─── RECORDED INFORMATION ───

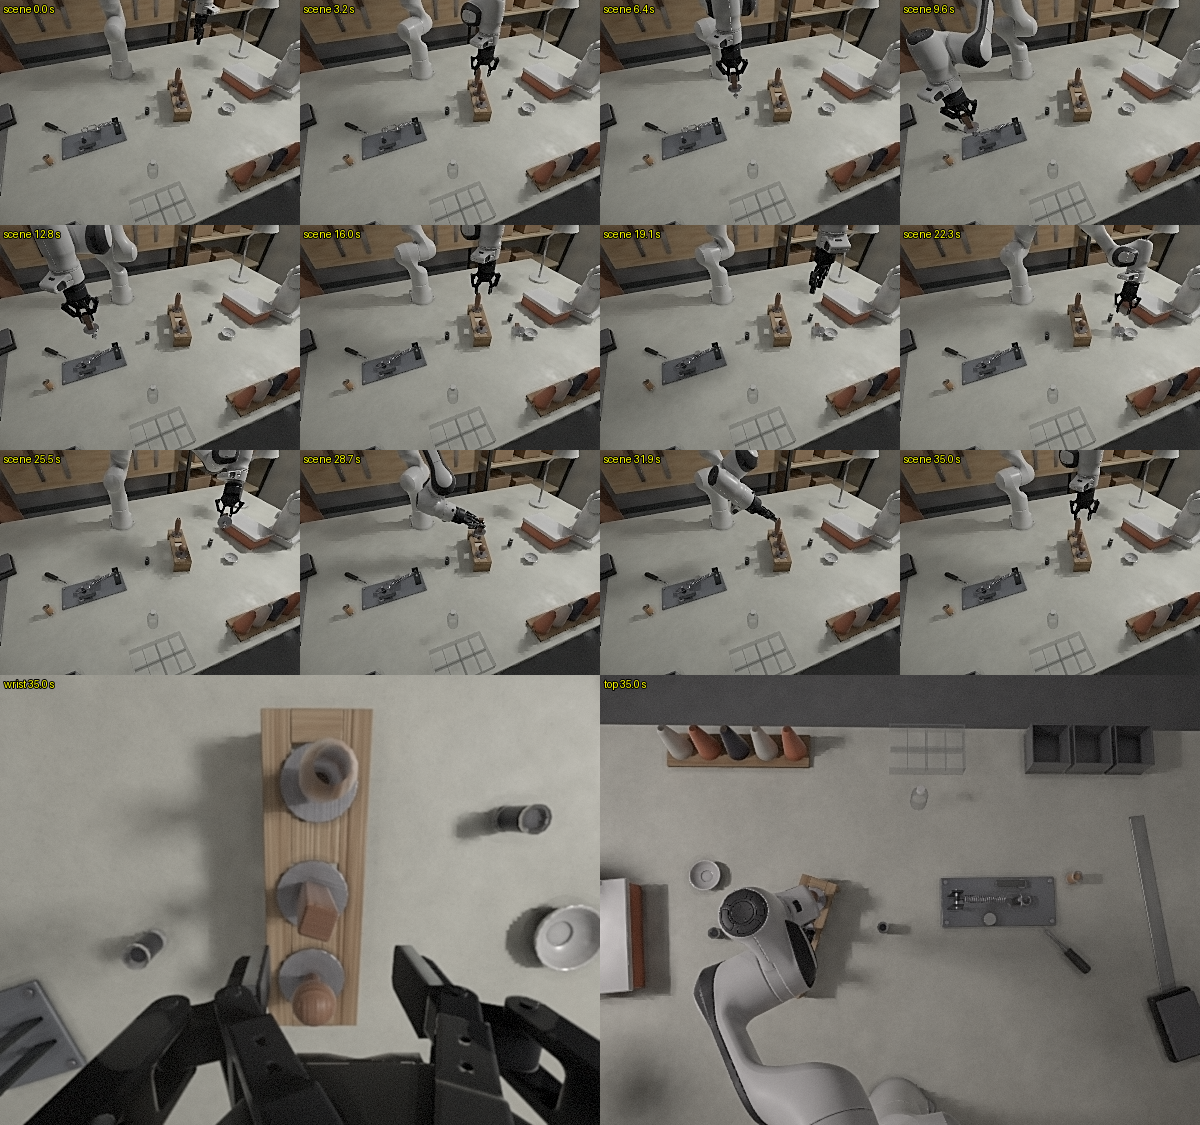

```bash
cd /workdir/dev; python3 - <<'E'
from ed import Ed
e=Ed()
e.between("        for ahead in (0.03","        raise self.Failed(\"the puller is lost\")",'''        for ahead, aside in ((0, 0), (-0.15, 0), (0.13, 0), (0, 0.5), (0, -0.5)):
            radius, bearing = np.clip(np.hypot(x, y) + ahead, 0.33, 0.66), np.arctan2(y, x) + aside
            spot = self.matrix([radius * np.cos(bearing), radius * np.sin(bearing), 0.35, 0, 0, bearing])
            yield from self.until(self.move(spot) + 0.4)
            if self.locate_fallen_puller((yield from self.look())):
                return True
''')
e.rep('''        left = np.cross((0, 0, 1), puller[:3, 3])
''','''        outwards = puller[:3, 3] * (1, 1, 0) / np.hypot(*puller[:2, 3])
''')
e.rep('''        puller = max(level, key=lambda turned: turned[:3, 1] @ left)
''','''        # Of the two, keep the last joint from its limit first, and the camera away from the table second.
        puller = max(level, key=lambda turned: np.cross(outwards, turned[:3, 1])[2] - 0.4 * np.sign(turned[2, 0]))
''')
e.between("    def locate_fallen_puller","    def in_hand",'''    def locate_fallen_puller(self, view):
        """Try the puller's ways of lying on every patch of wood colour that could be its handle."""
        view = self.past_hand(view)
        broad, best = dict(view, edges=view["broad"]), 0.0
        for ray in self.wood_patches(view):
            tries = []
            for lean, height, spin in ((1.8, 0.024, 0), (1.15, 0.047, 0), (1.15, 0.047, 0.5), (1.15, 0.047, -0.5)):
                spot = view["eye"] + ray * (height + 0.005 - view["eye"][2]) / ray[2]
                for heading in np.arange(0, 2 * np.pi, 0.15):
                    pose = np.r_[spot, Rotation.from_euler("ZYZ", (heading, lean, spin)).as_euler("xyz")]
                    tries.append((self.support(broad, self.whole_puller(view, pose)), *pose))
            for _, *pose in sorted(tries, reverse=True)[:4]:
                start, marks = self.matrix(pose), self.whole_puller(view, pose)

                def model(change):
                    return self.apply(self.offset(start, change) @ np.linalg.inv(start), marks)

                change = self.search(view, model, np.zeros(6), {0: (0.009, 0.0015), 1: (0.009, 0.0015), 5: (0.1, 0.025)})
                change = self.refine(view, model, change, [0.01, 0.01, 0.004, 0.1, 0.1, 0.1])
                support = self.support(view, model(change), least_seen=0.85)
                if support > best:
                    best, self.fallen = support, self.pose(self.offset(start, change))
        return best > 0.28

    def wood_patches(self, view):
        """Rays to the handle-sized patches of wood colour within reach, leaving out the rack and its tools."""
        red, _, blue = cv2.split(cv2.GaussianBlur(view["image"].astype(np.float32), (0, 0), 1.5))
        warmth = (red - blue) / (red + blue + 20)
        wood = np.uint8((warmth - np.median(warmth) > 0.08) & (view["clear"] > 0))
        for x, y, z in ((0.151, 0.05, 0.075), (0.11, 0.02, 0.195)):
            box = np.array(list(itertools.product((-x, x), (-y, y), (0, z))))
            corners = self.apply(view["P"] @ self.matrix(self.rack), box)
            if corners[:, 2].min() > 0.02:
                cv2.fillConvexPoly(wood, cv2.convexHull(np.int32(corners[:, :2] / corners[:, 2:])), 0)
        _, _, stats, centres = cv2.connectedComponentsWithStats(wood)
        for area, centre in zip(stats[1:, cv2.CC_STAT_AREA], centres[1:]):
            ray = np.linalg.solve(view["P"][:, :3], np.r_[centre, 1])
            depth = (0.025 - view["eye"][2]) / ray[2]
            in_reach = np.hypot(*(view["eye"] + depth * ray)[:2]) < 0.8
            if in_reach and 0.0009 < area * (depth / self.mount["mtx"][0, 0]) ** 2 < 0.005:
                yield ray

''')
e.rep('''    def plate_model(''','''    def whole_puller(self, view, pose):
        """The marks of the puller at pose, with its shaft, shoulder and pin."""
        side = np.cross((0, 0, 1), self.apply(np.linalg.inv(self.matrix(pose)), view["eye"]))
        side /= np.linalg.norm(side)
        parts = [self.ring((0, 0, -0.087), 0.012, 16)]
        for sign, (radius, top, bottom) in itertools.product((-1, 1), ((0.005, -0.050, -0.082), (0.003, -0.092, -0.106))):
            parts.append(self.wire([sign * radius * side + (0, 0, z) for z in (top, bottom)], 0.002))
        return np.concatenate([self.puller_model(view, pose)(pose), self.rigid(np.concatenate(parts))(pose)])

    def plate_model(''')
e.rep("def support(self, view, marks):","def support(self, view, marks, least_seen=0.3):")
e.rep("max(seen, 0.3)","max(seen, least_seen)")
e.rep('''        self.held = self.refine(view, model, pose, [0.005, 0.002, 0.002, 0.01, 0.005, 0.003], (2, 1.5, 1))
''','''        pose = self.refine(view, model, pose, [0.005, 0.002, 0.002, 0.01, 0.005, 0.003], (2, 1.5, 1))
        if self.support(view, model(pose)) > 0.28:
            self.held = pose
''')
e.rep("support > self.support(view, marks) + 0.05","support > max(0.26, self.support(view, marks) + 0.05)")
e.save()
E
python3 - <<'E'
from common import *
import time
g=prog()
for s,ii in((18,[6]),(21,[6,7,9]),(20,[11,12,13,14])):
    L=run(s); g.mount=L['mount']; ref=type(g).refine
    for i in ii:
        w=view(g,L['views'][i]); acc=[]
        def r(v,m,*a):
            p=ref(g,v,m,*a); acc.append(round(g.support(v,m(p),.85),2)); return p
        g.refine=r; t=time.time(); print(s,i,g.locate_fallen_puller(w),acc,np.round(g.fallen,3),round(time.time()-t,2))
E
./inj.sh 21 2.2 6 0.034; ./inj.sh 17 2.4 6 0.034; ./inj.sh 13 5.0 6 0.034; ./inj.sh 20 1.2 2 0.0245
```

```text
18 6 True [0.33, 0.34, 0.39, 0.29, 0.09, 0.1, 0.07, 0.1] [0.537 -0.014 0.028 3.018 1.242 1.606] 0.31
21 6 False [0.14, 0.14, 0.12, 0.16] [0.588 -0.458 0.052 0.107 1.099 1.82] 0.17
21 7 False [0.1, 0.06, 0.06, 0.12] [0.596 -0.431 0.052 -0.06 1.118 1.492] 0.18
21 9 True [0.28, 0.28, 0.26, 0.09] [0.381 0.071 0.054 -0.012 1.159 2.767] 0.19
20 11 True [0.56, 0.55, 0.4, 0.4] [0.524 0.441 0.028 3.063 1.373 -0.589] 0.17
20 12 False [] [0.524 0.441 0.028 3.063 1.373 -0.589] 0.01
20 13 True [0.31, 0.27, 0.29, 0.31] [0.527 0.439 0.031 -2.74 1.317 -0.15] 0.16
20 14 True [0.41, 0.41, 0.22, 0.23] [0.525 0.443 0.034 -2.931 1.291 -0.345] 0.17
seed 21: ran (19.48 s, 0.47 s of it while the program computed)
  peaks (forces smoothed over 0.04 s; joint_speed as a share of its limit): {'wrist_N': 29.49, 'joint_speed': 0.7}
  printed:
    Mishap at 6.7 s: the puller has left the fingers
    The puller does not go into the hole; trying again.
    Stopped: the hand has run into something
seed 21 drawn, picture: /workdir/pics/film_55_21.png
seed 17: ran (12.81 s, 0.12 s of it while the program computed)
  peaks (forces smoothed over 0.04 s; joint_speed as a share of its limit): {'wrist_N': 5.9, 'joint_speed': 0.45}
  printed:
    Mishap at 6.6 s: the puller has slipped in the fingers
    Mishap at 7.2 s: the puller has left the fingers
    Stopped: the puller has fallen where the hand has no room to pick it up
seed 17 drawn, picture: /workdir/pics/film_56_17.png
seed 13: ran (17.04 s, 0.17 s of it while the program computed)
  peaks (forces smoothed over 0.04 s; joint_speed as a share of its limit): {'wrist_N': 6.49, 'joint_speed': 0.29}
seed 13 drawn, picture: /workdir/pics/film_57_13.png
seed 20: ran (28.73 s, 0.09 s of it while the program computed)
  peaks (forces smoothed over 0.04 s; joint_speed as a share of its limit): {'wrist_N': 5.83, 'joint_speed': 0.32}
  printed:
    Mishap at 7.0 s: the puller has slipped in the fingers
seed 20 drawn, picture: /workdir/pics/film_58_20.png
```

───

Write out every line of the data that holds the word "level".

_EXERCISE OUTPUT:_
e.rep('''        puller = max(level, key=lambda turned: turned[:3, 1] @ left)
        puller = max(level, key=lambda turned: np.cross(outwards, turned[:3, 1])[2] - 0.4 * np.sign(turned[2, 0]))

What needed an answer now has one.